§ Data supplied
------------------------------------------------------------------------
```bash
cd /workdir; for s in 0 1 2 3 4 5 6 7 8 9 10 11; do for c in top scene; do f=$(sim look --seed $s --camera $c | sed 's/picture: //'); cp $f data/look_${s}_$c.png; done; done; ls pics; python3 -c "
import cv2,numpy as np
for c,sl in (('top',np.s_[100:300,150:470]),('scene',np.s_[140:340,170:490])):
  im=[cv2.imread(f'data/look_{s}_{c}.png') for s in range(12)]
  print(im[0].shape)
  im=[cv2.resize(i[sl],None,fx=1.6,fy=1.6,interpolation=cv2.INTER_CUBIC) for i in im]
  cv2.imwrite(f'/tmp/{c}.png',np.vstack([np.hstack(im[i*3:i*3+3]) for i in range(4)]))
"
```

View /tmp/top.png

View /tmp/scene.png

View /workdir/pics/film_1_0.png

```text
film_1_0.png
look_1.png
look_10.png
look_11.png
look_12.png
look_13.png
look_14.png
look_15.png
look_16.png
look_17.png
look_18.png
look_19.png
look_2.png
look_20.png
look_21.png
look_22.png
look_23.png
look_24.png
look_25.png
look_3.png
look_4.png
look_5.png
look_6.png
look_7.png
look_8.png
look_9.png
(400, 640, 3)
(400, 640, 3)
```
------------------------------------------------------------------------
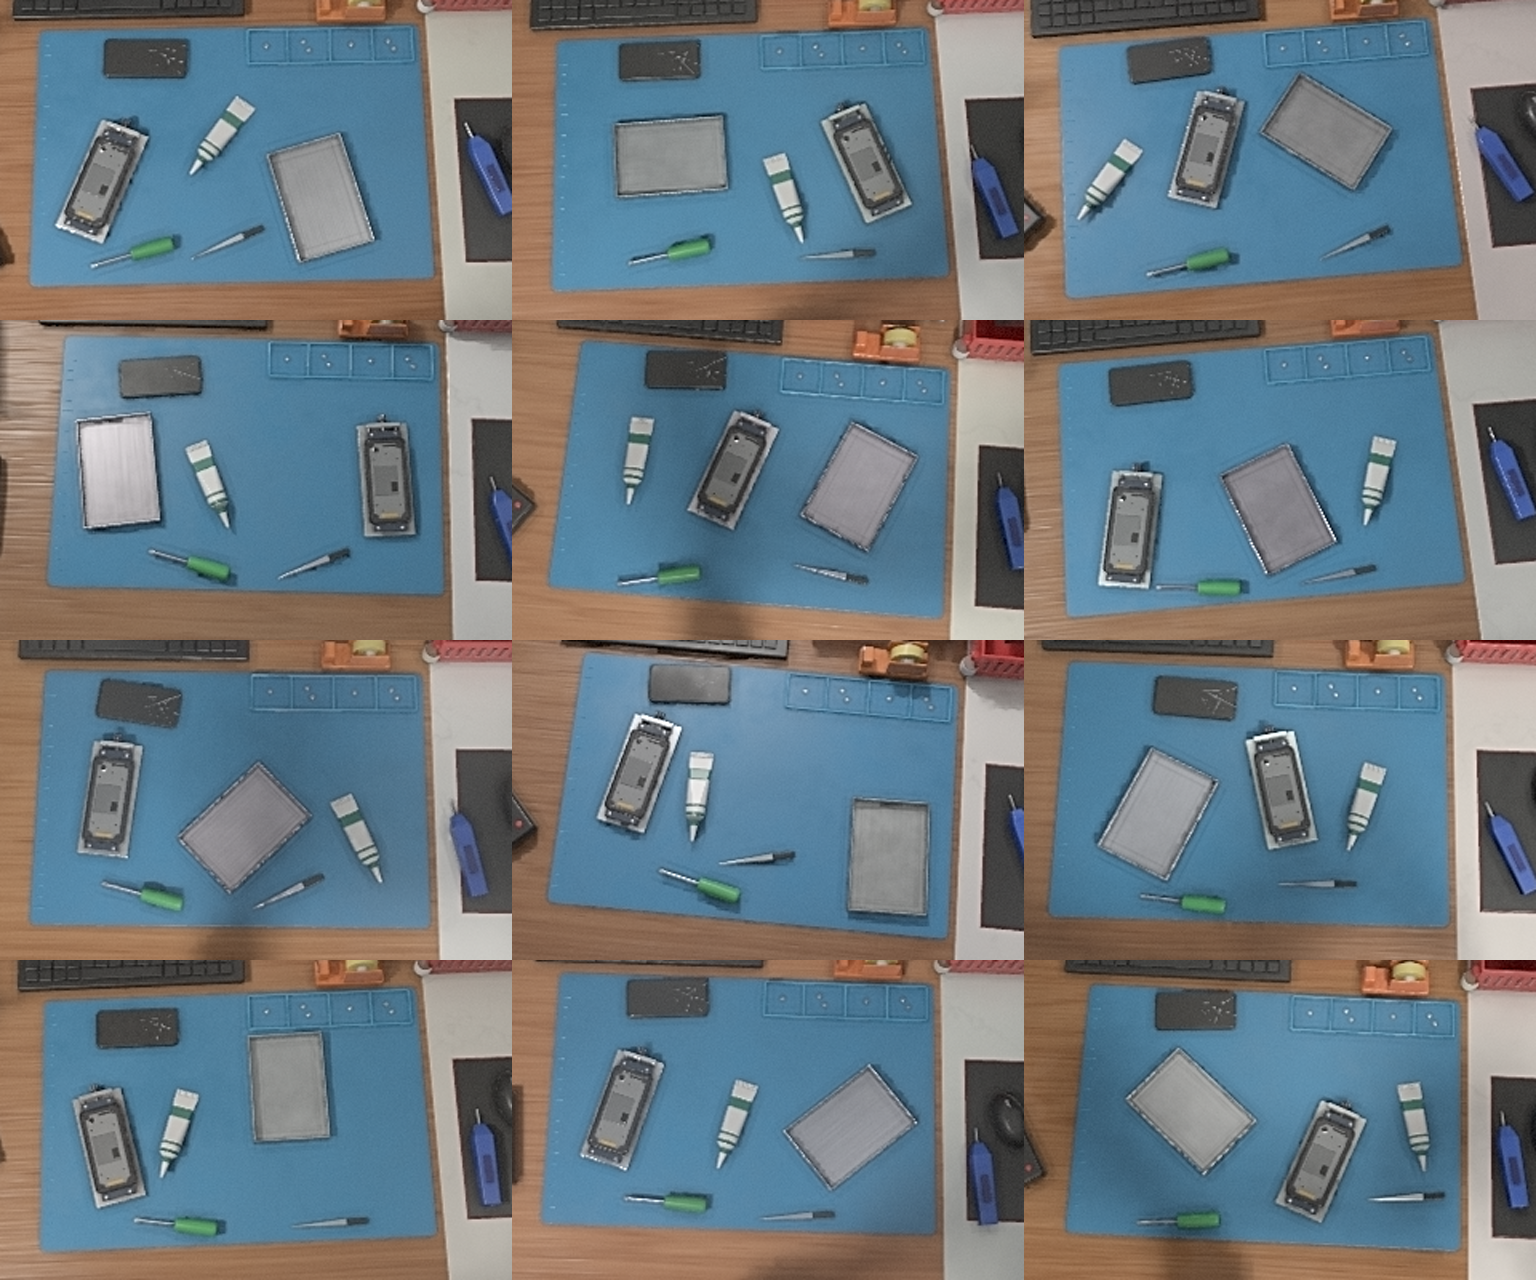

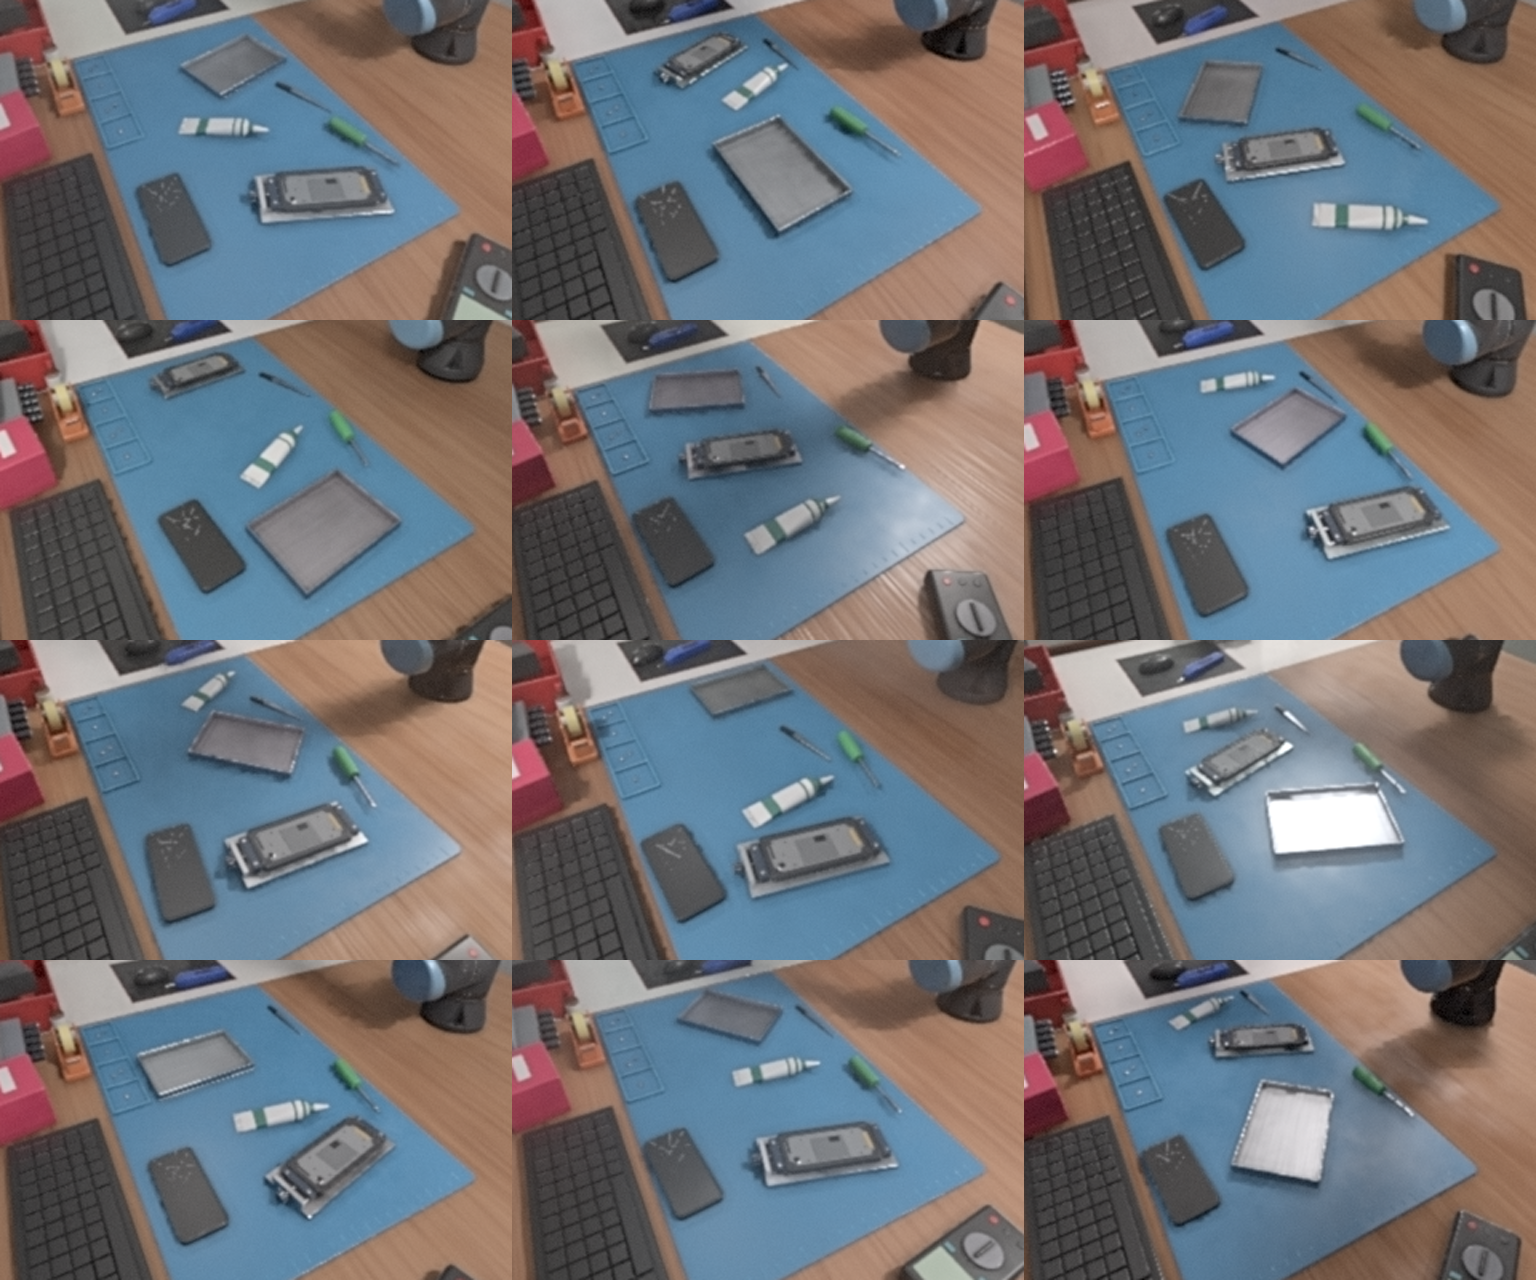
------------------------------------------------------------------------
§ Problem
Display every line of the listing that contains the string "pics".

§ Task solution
cd /workdir; for s in 0 1 2 3 4 5 6 7 8 9 10 11; do for c in top scene; do f=$(sim look --seed $s --camera $c | sed 's/picture: //'); cp $f data/look_${s}_$c.png; done; done; ls pics; python3 -c "
View /workdir/pics/film_1_0.png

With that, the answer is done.